Autonomía relativa

De Gabriel "Trompetas"

Decir que era el poder el que se acercaba a él, es negarle su actividad –en él irrenunciable– de reportero, cuya esencia estriba en acercarse al poderoso para entenderlo, describirlo y hasta fascinarse con los personajes.

La muerte de García Márquez ha desatado toda suerte de testimonios y citas sobre encuentros con el genial escritor. Quienes lo conocieron narran su encuentro con el periodista y novelista como si hubiera sido un evento clave para el Nobel. Se entiende que esos encuentros hayan sido significativos para quien los tuvo pero, en la mayoría de los casos, seguramente representaron un encuentro de nula importancia para el gigante de las letras, un hombre tan querido como leído —lo que no es poca cosa y raramente sucede.
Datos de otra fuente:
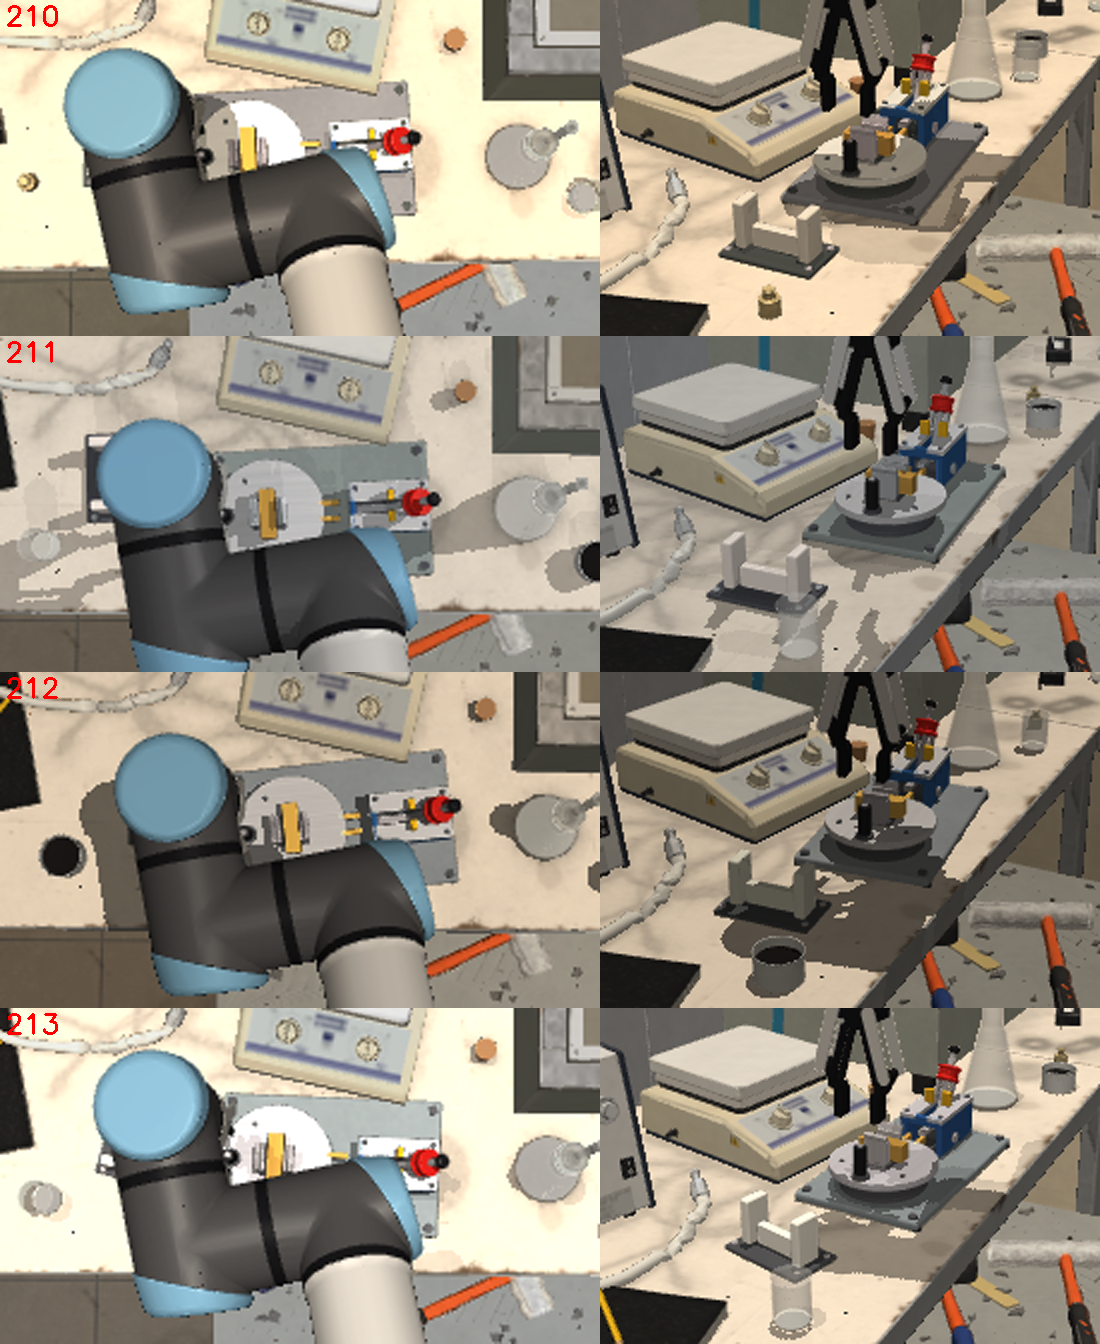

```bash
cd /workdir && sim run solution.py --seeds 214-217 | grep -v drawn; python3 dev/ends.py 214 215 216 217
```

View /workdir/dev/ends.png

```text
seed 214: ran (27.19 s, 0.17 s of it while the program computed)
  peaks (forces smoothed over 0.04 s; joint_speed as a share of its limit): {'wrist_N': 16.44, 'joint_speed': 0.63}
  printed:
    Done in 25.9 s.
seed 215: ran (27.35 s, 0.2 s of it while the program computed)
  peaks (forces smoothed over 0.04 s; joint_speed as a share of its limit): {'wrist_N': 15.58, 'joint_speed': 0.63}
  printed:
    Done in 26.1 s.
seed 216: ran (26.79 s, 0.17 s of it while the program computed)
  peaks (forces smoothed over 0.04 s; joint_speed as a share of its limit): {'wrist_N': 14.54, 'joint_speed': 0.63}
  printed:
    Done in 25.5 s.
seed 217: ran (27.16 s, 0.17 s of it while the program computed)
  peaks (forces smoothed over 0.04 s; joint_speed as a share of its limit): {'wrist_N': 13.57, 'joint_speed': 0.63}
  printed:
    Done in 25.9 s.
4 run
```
En México, una de las declaraciones más destacadas por los medios fue la de Salinas de Gortari. El ex presidente tiene una relevancia mediática sorprendente para haber dejado el poder hace casi una generación. No dudo que tuviera amistad con el novelista de Aracataca, pero su declaración es de un simplismo que solamente nuestros medios, que se maravillan con cada cosa que dice el ex mandatario, le dieron relevancia. Que a García Márquez le gustaran los poderosos se entiende por su calidad, que mantuvo siempre, de periodista. Que a los poderosos les interesara conocer a un genio de las letras se entiende, porque viven en un contexto en el que todo el mundo, más que conocerlos, quiere mentarles la madre. Decir que era el poder el que se acercaba a él es negarle su actividad —en él irrenunciable— de reportero, cuya esencia estriba en acercarse al poderoso para entenderlo, describirlo y hasta fascinarse con los personajes.

Otra nota que me llamó la atención es una aparecida en El País: Una vecina, María del Carmen Estrada, asomaba la cabeza en la puerta contigua a la del Nobel y recordaba el día que le dio un gran abrazo al topárselo. “No había leído ninguno de sus libros, pero la gente le quería mucho, y yo le tomé mucho cariño. Era un vecino ejemplar”. Muy linda doña María del Carmen veía en el Nobel a un gran vecino. Solo en México.

Para no fastidiar más con percepciones personales sobre el padre fundador de Macondo, dejo un par de citas del libro Gabo Periodista (FCE) que aportan algo sobre el género de la entrevista y sobre un momento de tribulación que pasó uno de sus amigos poderosos: Clinton.

“En realidad el género de la entrevista abandonó hace mucho tiempo los predios rigurosos del periodismo para internarse con patente de corso en los manglares de la ficción. Lo malo es que la mayoría de los entrevistadores lo ignoran, y muchos entrevistados cándidos todavía no lo saben. Unos y otros, por otra parte, no han aprendido aún que las entrevistas son como el amor: se necesitan por lo menos dos personas para hacerlas, y solo saben bien si esas dos personas se quieren. De lo contrario, el resultado será un sartal de preguntas y respuestas de las cuales puede salir un hijo en el peor de los casos, pero jamás saldrá un buen recuerdo.”

Sobre Clinton: “La literatura de ficción la inventó Jonás cuando convenció a su mujer que había vuelto a casa con tres días de retraso porque se lo había tragado una ballena. Amparado en esa argucia atávica, Clinton negó ante la justicia que hubiera tenido alguna relación sexual con Mónica Lewinsky, y lo negó con la frente en alto, como todo infiel que se respete. Apeló a toda suerte de artificios elusivos para burlar a natura, pero cuanto más lo intentaba más motivos contra él encontraban sus inquisidores, pues el puritanismo es un vicio insaciable que se alimenta de su propia mierda”.